Когда сказка заканчивается, она целует всех без исключения в лоб, и от ее немолодого лица тянет ладаном, цветочным мылом и воском. Потом хлопает дверь и свет в общей спальне гаснет, а Адонис натягивает одеяло по самую макушку, шепча вместо зазубренных молитв слова тайком выученной песни из другой, случайно найденной на полках библиотеки книги. Слова, накрепко засевшие в ее детском сознании, подтолкнувшие однажды собрать в перештопанный рюкзак скудные пожитки, навсегда распрощаться с жизнью прежней, так же не оборачиваясь уйти в дождь, за надеждой в жизнь лучшую, интересную. Непредсказуемую. Пускай опасную, зато никем, ни чем не ограниченную.
Даже если теперь песня эта за годы вытерлась из памяти, последние строки Адонис не забывает никогда, порой повторяя в минуты печали, скорби и слабости.
«Нет такой судьбы, мой милый, что предрешена.
Сердце гордое откроешь – душу не забудь.
Для тебя исполнит время то, что не сбылось.
И к свободе кровью с пеплом нарисует путь.»
Ее свобода стоила дорого. Были там и кровь, и пепел, слезы, поначалу горькие, затем равнодушные - простая вода, стоящая дешевле прибрежной гальки, дешевле сочувствующих улыбок протягивающих ей милостыню прохожих. Тогда, казалось, само небо было против, словно отговаривая, мешая бежать, обрушивалось на изрядно намокшую голову тяжелым ливнем, размывая единственную, ведущую от церкви дорожку густыми лужами. Оставаясь в памяти хлюпающей внутри сапожек водой, колючим холодом и озябшими, побелевшими пальцами, едва удерживающими рюкзак с бережно сложенными туда припасами, горстью мелких монет. Всем тем, что позволила унести церковь под печальный вой ветра, тени дождевых облаков и жалобные стоны прибоя.

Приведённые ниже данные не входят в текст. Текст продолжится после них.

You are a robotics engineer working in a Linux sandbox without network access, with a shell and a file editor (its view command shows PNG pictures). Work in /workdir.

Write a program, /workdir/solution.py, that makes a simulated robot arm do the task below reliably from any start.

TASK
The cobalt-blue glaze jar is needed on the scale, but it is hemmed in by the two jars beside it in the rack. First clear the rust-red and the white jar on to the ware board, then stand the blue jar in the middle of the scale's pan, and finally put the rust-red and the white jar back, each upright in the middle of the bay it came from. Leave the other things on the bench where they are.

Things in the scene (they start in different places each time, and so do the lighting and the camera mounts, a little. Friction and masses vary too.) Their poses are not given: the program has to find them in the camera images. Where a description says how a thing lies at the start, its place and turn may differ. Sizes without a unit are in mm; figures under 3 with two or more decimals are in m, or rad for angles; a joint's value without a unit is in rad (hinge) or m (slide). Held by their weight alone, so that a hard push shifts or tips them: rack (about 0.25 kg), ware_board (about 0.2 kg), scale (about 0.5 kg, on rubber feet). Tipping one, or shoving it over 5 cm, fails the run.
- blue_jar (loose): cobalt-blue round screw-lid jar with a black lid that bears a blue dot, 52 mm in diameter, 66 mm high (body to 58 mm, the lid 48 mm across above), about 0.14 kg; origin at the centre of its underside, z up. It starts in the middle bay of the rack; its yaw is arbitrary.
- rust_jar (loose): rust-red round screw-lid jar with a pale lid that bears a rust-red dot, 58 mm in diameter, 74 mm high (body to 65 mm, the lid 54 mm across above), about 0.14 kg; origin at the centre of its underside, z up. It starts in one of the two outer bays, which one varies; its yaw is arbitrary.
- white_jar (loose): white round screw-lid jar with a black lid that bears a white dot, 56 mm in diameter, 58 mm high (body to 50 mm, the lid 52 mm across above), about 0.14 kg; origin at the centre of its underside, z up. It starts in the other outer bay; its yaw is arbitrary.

Хор двух десятков детских голосов, распевающих молитвы под бдительным оком Сестер, пресная, но сытная пища, сахарные леденцы по праздникам, вечная тоска с претензией на относительно светлое будущее в монашеской рясе или чьей-то тихой дочерью, уютные, но тесные эти стены – Адонис променяла. На голод до рези в желудке, гнилые яблоки, жадно собранные у мусорных баков, где успели похозяйничать псы, пьяные, в безобразных лохмотьях люди, осмелевшие крысы, готовые вцепиться в протянутую к огрызку руку. На невесомую тяжесть худых бездомных кошек в ослабевших руках, меняющих тепло облезлой шерсти, радостное мурлыканье так же «на» - ласку, порцию прокисшего молока, иногда – по тихому утянутую у местного торговца рыбину. А еще: на стоящий у пристани корабль. Белый, с чайкой, прилипшей к парусам синим путеводным пятном – неполный месяц в тени под палубой, увлекательной игры в прятки, когда скрывается один от множества и видимый риск пойти на корм акулам, что обещал пират с лицом безумца под грохот пушечных ядер, выстрелов и лязга сабель. За месяцем – почти пять лет послушным, лишь иногда строптивым мальчиком, однажды не вовремя открывшем рот: Адонис не жалеет до сих пор. Не пожалела ни разу о тех пронесшихся стрелой, давших ей призрак долгожданной свободы годах, возможность выбирать, учиться с теми, кто учил, и поднимать меч против тех, кто был пропитан злом, грехами пострашней сворованной из трюма медовухи или похотью, сопровождаемой скрипом просохших досок камбуза, слюнявым гоготом и порывистым ударом в челюсть.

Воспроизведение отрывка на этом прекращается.